Entonces yo le narraba aquel witz de Heidelberg que todos los estudiantes de las universidades alemanas se transmitían riendo. En un congreso de hombres de ciencia alemanes celebrado en Heidelberg, después de largas discusiones, se pusieron de acuerdo en afirmar que el mundo se puede explicar con la sola ayuda de la razón. Al final de la discusión, un viejo profesor que hasta entonces había permanecido en silencio, con un sombrero de copa hundido hasta la frente, se levantó y dijo: «Vosotros que lo explicáis todo, ¿podríais decirme cómo me ha salido esta noche esto de la cabeza?»

Y quitándose lentamente el sombrero, mostró un cigarro, un auténtico cigarro de La Habana, que le salía del cráneo calvo.

Ah, ah, c’est merveilleux! —exclamó Jack, riéndose—. ¿Querrás decir entonces que Hitler es un cigarro de La Habana?

—No, quiero decir que Hitler es como un cigarro de La Habana.

-C’est merveilleux! Un cigare! —decía Jack. Y añadía, como presa de imprevista inspiración—: Have a drink, Malaparte. —Pero se corregía y decía, en francés—: Allons boire quelque chose.

El bar de la P. B. S. estaba atestado de oficiales que llevaban ya muchas copas de ventaja sobre nosotros. Nos sentamos en un rincón y comenzamos a beber.

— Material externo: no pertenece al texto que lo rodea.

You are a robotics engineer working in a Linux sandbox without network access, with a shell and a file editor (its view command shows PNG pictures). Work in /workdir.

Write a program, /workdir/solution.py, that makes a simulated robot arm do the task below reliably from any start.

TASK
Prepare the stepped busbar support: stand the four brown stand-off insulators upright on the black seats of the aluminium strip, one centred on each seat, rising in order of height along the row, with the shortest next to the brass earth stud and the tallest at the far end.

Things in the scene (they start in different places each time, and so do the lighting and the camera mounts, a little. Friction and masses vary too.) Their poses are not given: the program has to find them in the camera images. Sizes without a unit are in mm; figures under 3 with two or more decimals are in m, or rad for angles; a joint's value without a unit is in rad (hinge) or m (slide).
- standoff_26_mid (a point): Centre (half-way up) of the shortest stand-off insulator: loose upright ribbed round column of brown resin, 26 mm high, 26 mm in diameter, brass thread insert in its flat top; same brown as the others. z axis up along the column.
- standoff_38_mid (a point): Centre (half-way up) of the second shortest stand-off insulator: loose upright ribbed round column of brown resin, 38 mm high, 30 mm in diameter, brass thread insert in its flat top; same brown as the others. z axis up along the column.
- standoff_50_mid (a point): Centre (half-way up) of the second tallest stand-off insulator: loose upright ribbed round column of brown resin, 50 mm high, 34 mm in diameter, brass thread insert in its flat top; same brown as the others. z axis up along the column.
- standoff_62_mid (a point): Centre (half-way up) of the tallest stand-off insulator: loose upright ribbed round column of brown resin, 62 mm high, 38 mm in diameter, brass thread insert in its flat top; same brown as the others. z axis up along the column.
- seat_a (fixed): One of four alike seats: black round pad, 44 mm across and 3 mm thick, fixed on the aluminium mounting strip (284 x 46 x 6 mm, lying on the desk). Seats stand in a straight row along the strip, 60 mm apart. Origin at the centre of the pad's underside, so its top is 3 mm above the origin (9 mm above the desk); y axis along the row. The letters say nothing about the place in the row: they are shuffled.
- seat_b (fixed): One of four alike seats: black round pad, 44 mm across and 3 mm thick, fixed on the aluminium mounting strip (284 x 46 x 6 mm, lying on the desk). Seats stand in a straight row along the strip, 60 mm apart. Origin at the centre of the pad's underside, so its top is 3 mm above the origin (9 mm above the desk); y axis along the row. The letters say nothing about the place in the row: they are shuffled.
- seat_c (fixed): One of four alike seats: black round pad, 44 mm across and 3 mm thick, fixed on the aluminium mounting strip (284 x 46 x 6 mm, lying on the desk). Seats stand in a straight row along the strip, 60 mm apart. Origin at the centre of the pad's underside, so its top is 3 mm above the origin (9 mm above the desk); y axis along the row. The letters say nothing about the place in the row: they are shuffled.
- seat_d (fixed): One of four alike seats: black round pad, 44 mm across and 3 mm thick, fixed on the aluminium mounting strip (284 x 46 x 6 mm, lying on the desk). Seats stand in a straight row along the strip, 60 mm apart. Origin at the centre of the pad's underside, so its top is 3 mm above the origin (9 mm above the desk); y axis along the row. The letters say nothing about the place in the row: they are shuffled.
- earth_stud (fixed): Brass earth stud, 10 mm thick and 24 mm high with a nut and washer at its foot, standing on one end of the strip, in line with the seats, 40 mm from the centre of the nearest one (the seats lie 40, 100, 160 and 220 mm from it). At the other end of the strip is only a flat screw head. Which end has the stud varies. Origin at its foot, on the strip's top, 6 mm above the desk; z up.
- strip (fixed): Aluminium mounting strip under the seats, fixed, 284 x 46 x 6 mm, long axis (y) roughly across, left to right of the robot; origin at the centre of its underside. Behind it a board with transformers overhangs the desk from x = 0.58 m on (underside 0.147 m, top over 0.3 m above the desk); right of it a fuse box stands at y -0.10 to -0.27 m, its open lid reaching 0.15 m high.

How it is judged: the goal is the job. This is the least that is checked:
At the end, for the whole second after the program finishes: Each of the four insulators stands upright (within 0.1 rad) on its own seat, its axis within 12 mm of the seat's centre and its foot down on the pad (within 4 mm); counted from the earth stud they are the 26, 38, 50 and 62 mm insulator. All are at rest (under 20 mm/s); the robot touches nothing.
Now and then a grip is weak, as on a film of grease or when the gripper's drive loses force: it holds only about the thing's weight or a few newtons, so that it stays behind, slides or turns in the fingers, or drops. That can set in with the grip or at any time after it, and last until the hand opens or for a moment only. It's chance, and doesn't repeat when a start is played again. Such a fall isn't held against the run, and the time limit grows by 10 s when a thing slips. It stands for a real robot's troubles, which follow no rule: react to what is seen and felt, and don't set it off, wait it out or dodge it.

Jack se reía mirando el fondo de su vaso, golpeándose la rodilla con el puño, y de cuando en cuando exclamaba:

C’est merveilleux! Un cigare!

Hasta que sus ojos se pusieron opacos, y riendo me dijo:

Tu crois vraiment que Hitler…?

Mais oui, naturellement.

Después fuimos a cenar, y nos sentamos en la gran mesa de los seniors officiers de la P. B. S. Los oficiales estaban alegres y me sonreían porque yo era el bastard italian liason officer, this bastard son of a gun. Al llegar un cierto momento, Jack comenzó a contar la historia del congreso de hombres de ciencia de la Universidad de Heidelberg y todos los seniors officiers de la P. B. S. me miraban maravillados, exclamando:

What, a cigar? Do you mean that Hitler is a cigar?

He means that Hitler is a cigar Havana —decía Jack riendo.

Y el coronel Brand, ofreciéndome un cigarro a través de la mesa, me decía con una sonrisa de simpatía:

—¿Le gustan a usted los cigarros? Aquí tiene usted un auténtico habano.